Os sistemas milenares não são lineares, e dialogam. Operam, portanto, flexíveis, com linhas têxteis. Coloridas que crescem viçosas no ar como lianas. Fazem movimentos livres, vão longe, mas bem ancoradas. Por exemplo, faz uma madrugada serena agora, e sinto o capim dançando do outro lado do mundo, pois lá faz sol. Não tem luar aqui e ela está para lá, no seu momento. As marrecas migratórias chegaram para chocar, elas me contam as novidades. Passarinhos despertam, animados, e nós, os dorminhocos, achamos que é muito cedo para nos levantarmos.

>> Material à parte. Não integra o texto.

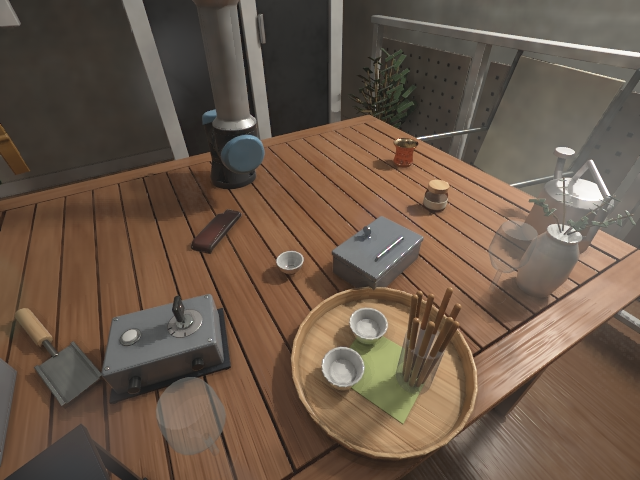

O mundinho humano deriva em piloto automático. Parece que tememos, mas ainda não conseguimos exaltar a vida de mais ninguém de outra espécie. Tudo é triste, e parece que faz escuro. É, parece que faz mesmo. Como bichos do lusco-fusco, estamos juntos a cantar, pois somos artistas de entremeios, ainda. Flanamos, bem devagarinho, unindo versos que surgem. Somos todos indígenas, testemunhas dos universos prontos. Altivos e solidários, ainda que tidos como solitários, miramos.

Ainda somos um povo só, mas há os outros. Eles foram inventados e agora estamos quase quites. Os outros foram malcriados, já estão bem grandinhos e são bem fortes. Os outros não são o norte, são a morte. Nutridos, pesam muito, e a suas estruturas impostas hão de servir na hora exata. Virá, sabemos, a justiça das coisas há de chegar.

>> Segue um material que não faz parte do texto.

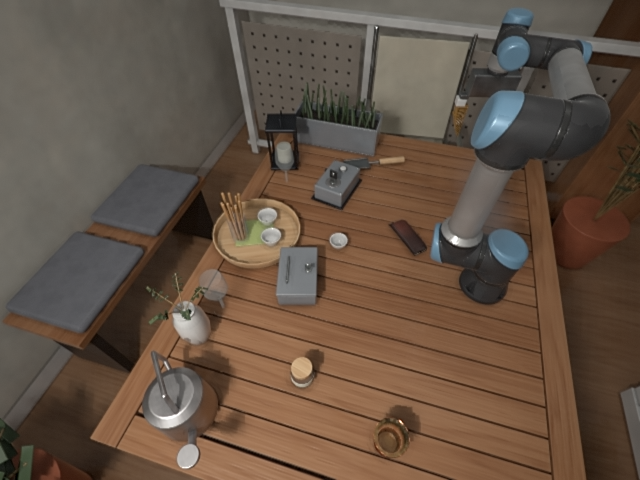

Fundir é um exercício longo, de demora. É urgente, para muito além de nossas gerações, das nações, das mansões. Monções, abriu-se o tempo da luz e vai adentrar, tortuosa como o vento, vai invadir. Fazemos arte para crianças, cirandas para rodá-las. Os outros não deixam entrar, nem ao menos as amamentam. Onde isso poderia dar, por acaso?
O planeta, vivo, comemora. Segue confiante o fluxo de seus irmãos. Muito além de nossas últimas memórias codificadas sobre rumos, nossas avós ainda dançam como avós. Elas vão estar sempre por aqui, e cá pode ser lá, o nosso lar. Cantam sons em notas suaves, cantam para nos acordar. Estamos em um sono abissal, precisamos de máquinas potentes, tamanha é nossa desatenção. Sonares introduzidos trazem o som à superfície, eterna cantoria.

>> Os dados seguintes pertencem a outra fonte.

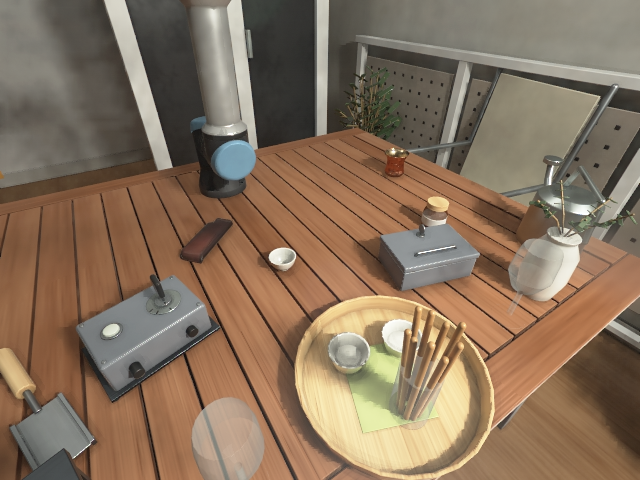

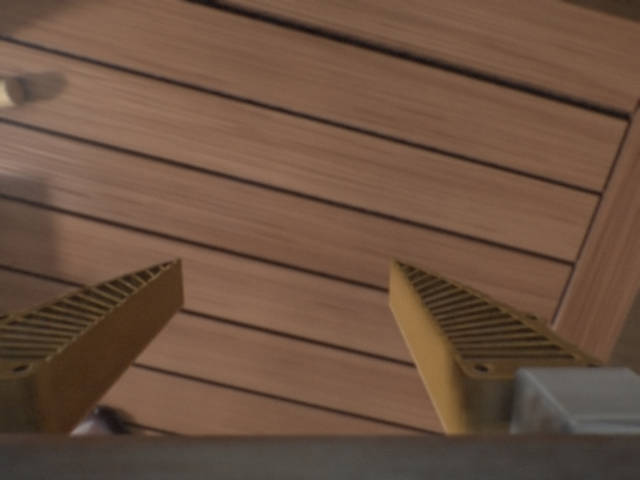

Elas pedem silêncio, são as mestras do acalanto que agem. São as placas tectônicas deslizando amanteigadas no fogo constante do sol interior. São as lavas, o calor da perfeição, a trabalhar. E, em outra coreografia semelhante, explodem erupções. São os vulcões, montanhas avós a nos dizer: sou a Terra e estou viva, a água e o firmamento podem se unir. As forças comuns, as artes da natureza vão reuni-las. Repete-se: a arte como veio não pode voltar.

Não houve nem convite, apenas o inevitável chegar do ente tão evitado. Agora mesmo os sapos cantam no rio, milhares. Uma chuva de dois dias passou nessa parte da Amazônia, a avisar: acelerem, melhorem. Agora são meteoros, visíveis, a deslizar. Dizem o mesmo: sintam. Os astros são movimentos constantes, e nós pensando errado, e ainda dizemos para as nossas crianças que eles caem. Astros saúdam a vida nos chamando a olhar para eles, a ver, a perceber, sentir e desejá-los. São eles, ou elas, isso que não tem gênero, apenas gêneses, as energias que manejam as existências. São eles que devem aplacar nossas constantes exigências, devolver nossas ciências. Eu preciso ir para lá, ou nada disso, preciso me enxergar nisso para nos colocar em conexão, com os pés no chão. A consciência deve se expandir, pois, retraída, está em maremoto. De novo é o agente só, falando de um prisma só, o lugar que ora ocupa. Mas, na ressaca de um mar revolto, ele é a arte, o prático que nega culpas aos outros. O aparente duelo das irmãs águias parece estar perdendo força. Incertezas querem nos dominar, e digo que conseguem, com muita facilidade. O caos, antes só imaginado, invade nossa brincadeira, derruba a nossa trincheira. Estamos, ao que parece, sujeitos entre os movimentos. Estamos sendo ventilados em ascendência; ponto positivo. Agora, abandonados à decadência, definhamos. A força de queda atua, constante. Sentimos, por vícios outros, mais tristeza que conforto. Impera a nostalgia quando cá, não estando flexíveis, é o abismo que nos engole. É para essa paisagem extrapolada que pretendo levar as leituras. Reúno no inconsciente uma tribo de avatares, seres mágicos sem descrição. Jogando redes ao léu, são polidirecionais. Elas tensionam, e pegamos peixes grandes já sem iscas ou armadilhas. Eles estão vivos, debatem-se em retirada, mas não deveriam. A expertise do pescador trabalha além. Quando logo se completa o rito é o moquém, a paisagem. Moquém – tratar com fogo lento o alimento coletivo, na caçada, para levar para casa. Jornada que esquecemos quando, delongando quereres, edificamos megalópoles.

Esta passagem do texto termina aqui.